Matching the updated version of the question:
The palindromic polynomial
$$f(x)=x^4+x^3+3x^2+x+1$$
is irreducible over $\Bbb{Z}$ because it remains irreducible after reduction modulo two. Because it is palindromic, $x^4 f(1/x)=f(x)$, its zeros have the property that $f(\rho)=0$ if and only if $f(1/\rho)=0$. Its companion matrix is
$$
A=\left(
\begin{array}{cccc}
 0 & 0 & 0 & -1 \\
 1 & 0 & 0 & -1 \\
 0 & 1 & 0 & -3 \\
 0 & 0 & 1 & -1 \\
\end{array}
\right),
$$
when the inverse is
$$
A^{-1}=\left(
\begin{array}{cccc}
 -1 & 1 & 0 & 0 \\
 -3 & 0 & 1 & 0 \\
 -1 & 0 & 0 & 1 \\
 -1 & 0 & 0 & 0 \\
\end{array}
\right).$$
The palindromic property of $f(x)$ then tells us that $A$ and $A^{-1}$ share the same set of simple eigenvalues. This is because the eigenvalues of a companion matrix $A$ are the roots of the polynomial $f(x)$. Furthermore, the eigenvalues of $A^{-1}$ are the reciprocals of the eigenvalues of $A$, which in this case are still zeros of $f(x)$, and thus the eigenvalues of $A$.
The shared simple eigenvalues already mean that the two matrices are automatically conjugate in $GL_4(\Bbb{C})$, but it turns out that they are also conjugate in $GL_4(\Bbb{Z})$.

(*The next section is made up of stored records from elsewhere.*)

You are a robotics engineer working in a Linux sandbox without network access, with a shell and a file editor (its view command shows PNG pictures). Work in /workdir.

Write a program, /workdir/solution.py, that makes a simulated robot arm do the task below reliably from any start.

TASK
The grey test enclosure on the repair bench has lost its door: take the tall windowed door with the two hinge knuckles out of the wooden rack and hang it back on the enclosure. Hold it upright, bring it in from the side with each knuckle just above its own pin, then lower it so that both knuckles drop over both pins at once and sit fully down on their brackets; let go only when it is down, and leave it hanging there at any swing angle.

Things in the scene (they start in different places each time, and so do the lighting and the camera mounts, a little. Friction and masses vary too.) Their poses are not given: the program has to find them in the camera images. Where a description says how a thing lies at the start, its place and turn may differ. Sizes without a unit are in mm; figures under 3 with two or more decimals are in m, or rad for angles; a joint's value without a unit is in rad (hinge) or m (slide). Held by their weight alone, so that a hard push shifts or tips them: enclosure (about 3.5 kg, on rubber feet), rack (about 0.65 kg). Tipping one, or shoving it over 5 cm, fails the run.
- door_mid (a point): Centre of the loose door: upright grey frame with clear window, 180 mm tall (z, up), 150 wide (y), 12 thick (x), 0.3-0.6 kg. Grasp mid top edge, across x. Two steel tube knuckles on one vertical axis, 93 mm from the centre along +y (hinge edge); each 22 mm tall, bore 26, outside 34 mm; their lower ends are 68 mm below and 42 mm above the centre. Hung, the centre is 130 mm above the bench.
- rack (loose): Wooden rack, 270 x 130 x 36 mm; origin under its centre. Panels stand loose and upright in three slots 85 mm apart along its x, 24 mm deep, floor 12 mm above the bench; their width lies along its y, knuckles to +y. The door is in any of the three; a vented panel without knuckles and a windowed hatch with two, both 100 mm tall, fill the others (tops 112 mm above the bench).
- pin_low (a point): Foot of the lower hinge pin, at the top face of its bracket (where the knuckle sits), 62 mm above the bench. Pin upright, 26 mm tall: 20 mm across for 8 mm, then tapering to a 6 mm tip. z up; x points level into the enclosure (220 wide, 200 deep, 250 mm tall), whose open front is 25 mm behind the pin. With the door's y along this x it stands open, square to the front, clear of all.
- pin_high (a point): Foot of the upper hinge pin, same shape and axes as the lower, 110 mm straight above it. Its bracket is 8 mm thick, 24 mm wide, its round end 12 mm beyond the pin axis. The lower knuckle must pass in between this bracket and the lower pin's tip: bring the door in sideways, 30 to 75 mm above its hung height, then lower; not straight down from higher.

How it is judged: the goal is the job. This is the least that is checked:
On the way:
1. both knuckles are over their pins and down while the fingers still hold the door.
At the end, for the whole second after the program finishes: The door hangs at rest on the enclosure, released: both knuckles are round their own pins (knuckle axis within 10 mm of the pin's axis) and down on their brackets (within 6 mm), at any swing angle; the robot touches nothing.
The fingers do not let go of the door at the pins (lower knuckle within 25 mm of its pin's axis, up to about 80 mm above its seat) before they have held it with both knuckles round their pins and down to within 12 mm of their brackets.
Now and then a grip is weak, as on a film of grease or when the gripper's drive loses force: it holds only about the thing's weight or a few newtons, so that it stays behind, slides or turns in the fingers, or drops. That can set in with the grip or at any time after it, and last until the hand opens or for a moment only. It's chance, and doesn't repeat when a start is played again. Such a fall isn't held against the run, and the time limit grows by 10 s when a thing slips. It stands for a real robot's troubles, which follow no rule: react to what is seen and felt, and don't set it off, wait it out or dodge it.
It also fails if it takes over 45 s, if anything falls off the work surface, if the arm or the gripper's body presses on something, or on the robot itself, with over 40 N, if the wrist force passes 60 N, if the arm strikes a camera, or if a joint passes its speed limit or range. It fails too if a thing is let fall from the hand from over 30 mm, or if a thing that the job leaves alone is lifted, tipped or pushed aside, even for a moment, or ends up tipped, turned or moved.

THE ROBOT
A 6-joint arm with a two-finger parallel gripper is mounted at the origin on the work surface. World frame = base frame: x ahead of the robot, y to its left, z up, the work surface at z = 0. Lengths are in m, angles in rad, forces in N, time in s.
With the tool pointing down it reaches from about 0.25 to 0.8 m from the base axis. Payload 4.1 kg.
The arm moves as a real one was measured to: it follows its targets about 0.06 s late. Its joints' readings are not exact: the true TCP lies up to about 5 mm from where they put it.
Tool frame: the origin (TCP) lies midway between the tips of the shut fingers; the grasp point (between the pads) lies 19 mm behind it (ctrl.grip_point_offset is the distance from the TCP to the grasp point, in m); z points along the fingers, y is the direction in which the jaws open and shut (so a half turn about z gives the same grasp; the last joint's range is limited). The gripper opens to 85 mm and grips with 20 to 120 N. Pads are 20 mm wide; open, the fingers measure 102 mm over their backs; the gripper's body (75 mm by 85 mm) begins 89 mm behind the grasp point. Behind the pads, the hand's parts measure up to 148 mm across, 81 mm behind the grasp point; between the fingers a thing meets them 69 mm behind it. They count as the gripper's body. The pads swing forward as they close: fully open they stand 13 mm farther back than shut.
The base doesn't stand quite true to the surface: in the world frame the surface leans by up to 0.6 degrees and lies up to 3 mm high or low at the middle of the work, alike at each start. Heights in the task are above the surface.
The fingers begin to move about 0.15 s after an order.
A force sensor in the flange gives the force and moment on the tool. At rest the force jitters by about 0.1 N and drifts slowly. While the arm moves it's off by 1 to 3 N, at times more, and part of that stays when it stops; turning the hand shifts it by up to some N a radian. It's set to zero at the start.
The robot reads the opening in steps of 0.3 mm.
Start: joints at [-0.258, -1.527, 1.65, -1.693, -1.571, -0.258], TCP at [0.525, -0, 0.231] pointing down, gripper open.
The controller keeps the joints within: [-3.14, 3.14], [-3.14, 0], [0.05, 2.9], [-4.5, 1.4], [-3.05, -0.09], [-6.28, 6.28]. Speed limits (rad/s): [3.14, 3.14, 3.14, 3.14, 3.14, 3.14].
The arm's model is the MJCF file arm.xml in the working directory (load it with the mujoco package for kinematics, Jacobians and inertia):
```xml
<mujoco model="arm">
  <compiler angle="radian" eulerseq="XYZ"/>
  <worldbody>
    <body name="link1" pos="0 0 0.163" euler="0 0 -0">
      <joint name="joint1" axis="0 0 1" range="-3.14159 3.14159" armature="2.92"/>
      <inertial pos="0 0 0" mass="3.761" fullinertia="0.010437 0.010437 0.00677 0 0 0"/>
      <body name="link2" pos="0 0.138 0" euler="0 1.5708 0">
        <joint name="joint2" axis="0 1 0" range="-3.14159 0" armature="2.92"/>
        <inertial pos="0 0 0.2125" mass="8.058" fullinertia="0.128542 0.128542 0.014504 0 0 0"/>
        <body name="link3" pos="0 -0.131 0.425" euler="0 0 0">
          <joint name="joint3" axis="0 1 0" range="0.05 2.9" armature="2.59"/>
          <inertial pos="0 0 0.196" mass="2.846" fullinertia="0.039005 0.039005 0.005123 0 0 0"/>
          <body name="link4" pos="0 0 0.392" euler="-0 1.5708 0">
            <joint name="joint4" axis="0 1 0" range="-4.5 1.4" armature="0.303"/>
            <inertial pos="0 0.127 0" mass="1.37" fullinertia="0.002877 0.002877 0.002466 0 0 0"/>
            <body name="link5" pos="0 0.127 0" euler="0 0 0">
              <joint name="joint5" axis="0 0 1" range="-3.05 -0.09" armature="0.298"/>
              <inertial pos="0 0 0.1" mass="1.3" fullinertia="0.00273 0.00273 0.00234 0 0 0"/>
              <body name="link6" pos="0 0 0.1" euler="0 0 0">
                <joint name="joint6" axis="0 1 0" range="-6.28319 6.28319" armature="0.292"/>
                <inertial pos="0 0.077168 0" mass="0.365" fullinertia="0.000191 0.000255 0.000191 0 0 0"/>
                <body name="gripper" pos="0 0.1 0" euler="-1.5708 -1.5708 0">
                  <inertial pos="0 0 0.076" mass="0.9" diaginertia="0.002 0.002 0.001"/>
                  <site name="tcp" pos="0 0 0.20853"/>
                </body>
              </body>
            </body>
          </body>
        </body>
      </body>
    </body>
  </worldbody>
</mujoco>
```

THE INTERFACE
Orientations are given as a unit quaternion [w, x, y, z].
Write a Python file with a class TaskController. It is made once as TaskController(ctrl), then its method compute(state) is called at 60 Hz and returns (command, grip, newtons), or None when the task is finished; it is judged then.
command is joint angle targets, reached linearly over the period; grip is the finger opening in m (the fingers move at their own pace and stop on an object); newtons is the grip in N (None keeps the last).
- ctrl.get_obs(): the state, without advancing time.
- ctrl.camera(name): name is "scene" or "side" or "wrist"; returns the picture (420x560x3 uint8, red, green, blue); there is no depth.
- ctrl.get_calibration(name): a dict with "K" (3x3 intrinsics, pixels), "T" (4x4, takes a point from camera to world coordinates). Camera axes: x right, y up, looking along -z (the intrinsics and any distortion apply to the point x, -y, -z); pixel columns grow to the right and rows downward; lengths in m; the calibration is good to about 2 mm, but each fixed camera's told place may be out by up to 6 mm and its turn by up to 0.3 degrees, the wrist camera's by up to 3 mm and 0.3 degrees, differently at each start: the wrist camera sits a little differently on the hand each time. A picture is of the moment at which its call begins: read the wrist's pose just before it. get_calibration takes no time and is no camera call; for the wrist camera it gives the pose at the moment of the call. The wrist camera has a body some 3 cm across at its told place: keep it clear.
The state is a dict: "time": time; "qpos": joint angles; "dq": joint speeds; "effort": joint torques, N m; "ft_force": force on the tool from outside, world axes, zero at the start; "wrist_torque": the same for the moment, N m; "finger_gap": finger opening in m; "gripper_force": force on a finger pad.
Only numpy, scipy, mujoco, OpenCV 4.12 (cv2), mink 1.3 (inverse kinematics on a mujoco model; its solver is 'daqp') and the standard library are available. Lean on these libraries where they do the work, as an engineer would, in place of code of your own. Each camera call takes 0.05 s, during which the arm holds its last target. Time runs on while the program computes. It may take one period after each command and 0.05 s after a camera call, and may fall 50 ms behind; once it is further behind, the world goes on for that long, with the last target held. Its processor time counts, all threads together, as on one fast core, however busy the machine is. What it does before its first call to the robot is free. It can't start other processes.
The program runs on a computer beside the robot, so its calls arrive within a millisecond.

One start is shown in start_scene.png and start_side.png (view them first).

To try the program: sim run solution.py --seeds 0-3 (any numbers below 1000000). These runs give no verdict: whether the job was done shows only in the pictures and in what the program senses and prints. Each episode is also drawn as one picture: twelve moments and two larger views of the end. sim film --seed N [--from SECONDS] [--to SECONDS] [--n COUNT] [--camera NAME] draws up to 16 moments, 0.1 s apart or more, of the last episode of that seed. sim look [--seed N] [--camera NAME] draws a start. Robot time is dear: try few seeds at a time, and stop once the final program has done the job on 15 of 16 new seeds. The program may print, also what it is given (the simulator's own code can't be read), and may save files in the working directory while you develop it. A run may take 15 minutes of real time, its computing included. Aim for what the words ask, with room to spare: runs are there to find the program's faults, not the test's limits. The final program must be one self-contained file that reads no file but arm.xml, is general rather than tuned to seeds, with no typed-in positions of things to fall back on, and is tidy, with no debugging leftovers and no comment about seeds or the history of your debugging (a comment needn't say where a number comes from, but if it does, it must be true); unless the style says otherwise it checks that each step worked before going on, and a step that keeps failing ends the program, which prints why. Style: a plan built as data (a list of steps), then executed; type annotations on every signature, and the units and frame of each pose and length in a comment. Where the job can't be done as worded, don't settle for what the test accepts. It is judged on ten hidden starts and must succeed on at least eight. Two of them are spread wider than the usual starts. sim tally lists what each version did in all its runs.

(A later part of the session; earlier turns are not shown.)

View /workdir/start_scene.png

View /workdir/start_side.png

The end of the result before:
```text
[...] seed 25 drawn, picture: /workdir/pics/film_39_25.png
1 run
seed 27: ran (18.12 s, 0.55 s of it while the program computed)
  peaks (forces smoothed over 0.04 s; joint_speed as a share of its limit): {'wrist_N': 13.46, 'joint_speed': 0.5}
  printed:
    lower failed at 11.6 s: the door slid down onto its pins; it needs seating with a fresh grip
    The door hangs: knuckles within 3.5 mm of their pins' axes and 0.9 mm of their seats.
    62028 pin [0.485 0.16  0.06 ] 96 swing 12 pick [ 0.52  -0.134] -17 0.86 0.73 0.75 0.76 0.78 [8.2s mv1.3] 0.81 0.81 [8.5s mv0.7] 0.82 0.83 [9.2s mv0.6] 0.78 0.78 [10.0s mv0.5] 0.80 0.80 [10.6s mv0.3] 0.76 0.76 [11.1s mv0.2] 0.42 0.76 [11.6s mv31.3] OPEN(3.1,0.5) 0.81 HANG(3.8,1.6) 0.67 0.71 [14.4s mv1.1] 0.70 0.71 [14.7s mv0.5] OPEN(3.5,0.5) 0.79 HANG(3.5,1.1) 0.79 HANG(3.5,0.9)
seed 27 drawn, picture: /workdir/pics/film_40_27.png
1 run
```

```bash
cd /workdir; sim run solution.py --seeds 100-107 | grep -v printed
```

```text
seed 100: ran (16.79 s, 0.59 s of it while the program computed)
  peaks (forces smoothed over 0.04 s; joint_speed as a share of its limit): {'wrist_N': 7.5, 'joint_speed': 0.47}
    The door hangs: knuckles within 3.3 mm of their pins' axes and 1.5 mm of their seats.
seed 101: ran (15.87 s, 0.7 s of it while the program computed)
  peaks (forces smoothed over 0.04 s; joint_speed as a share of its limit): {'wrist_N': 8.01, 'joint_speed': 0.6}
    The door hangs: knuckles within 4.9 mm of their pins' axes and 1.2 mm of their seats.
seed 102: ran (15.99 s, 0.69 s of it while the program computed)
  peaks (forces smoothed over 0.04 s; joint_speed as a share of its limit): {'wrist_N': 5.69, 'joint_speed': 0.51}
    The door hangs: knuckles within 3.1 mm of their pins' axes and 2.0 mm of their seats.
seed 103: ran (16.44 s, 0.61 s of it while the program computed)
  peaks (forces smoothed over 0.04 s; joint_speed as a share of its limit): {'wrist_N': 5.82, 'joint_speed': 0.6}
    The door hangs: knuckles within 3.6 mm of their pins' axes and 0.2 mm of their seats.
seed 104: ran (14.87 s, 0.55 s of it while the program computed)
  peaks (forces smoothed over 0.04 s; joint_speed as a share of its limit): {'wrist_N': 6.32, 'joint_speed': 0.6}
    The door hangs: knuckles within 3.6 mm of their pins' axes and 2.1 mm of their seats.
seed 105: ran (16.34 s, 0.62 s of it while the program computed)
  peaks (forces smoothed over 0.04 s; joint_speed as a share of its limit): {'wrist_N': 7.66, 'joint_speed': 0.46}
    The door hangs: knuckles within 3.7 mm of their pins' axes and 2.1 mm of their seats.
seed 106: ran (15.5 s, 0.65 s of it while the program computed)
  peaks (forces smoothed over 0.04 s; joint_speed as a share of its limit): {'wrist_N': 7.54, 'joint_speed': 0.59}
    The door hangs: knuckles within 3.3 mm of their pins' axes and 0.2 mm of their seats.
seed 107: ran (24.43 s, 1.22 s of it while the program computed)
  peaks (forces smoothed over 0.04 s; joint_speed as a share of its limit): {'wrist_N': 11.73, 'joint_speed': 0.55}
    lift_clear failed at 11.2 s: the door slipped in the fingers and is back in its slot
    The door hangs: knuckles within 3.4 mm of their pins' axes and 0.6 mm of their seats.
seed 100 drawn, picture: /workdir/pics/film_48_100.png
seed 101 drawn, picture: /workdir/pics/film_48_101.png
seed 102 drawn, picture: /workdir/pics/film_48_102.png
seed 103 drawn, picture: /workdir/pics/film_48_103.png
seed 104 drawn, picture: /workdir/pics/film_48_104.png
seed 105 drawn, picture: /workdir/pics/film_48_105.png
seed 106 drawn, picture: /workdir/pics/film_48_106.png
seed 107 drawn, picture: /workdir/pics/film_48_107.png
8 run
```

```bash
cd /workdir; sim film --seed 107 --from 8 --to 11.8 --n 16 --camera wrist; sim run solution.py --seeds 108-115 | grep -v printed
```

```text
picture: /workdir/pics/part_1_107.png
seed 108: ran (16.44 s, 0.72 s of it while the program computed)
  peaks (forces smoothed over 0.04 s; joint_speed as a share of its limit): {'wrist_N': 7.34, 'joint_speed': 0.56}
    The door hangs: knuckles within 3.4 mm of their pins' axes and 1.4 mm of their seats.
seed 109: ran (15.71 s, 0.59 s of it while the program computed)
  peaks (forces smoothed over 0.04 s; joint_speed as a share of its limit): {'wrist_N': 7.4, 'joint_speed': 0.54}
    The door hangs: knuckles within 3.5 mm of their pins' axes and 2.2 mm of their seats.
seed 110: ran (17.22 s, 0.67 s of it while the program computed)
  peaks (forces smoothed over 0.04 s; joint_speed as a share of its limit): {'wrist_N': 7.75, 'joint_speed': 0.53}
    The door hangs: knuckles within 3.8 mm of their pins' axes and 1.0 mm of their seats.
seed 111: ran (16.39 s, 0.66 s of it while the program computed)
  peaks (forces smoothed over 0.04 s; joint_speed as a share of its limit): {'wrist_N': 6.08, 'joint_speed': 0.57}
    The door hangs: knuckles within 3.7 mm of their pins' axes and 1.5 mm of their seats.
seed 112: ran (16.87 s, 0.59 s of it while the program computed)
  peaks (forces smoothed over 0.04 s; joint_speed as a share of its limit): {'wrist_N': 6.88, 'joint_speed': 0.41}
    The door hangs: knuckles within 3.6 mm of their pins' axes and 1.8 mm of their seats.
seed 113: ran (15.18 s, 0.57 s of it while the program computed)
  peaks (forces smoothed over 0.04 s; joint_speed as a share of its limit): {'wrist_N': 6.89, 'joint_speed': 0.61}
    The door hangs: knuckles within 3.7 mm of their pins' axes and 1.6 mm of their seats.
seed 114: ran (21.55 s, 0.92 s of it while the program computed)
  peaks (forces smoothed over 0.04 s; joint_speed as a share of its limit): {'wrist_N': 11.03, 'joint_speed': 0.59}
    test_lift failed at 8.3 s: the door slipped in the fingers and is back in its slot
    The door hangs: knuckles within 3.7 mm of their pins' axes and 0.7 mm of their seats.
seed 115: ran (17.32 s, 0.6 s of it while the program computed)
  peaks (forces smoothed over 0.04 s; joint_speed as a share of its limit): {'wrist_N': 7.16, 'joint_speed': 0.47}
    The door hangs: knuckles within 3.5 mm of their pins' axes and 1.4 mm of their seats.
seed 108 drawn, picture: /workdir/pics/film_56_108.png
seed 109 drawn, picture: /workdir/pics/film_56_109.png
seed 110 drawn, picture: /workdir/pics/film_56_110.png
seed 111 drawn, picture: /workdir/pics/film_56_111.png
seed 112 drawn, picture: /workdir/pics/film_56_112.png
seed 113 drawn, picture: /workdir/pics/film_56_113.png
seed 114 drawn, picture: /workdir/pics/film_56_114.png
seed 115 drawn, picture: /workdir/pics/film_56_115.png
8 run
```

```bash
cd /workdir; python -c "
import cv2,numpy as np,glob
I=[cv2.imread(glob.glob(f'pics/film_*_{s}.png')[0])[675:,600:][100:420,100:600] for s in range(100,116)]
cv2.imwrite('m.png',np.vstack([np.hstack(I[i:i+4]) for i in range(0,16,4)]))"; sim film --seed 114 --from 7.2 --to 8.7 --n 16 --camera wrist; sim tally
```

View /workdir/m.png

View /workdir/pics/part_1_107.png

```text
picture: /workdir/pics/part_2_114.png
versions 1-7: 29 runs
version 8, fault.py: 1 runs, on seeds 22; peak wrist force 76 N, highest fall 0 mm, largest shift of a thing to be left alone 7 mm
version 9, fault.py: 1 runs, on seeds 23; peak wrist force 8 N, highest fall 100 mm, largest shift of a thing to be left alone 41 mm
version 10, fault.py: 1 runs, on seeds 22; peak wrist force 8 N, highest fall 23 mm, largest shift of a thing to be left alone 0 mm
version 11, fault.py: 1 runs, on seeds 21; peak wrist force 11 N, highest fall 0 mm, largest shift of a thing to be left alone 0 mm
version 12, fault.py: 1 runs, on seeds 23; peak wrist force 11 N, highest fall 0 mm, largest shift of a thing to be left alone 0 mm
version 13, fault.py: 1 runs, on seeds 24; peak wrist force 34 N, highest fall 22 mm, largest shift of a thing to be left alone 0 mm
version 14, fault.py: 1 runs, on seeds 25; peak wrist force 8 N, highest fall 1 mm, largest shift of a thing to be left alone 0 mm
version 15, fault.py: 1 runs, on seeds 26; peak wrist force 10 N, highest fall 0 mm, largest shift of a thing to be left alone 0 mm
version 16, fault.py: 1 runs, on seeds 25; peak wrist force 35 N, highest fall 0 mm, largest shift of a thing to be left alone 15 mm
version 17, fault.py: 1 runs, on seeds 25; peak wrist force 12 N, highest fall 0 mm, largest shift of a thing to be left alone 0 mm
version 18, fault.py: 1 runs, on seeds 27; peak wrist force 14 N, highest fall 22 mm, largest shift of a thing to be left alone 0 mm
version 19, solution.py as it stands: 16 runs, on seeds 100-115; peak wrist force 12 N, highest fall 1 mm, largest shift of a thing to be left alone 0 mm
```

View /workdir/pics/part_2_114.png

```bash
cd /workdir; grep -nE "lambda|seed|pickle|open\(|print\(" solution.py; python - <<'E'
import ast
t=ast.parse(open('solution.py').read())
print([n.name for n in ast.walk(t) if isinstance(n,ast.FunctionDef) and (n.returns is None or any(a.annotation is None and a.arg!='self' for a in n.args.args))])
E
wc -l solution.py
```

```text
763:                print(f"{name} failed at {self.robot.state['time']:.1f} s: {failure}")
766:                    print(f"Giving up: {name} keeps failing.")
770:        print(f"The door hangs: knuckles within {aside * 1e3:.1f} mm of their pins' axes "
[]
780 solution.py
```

Unless I made a mistake we can use the same $B$ as above, namely
$$B=\left(
\begin{array}{cccc}
 0 & 0 & 0 & 1 \\
 0 & 0 & 1 & 0 \\
 0 & 1 & 0 & 0 \\
 1 & 0 & 0 & 0 \\
\end{array}
\right).
$$
Irreducibility of $f(x)$ translates into the non-existence of a non-trivial subspace $V\subset \Bbb{Q}^4$ such that $AV=V$. This rules out the possibility of $A$ being conjugate to a matrix from $GL_1(\Bbb{Q})\times GL_3(\Bbb{Q})$ or $GL_2(\Bbb{Q})\times GL_2(\Bbb{Q})$.

The same procedure works for any palindromic quartic. So it is also possible to arrange all the eigenvalues to be real. This happens for example with the companion matrix of
$$g(x)=x^4 - 5 x^3 - 13 x^2 - 5 x + 1.$$
A: In any group, if $u$, $v$ are of order $2$ then
$$u(uv)u= vu = (uv)^{-1}$$
so $uv$ is conjugate to $(uv)^{-1}$.
Now, to produce elements of order $2$, start with some standard ones (like diagonal matrices) and conjugate them by other elements.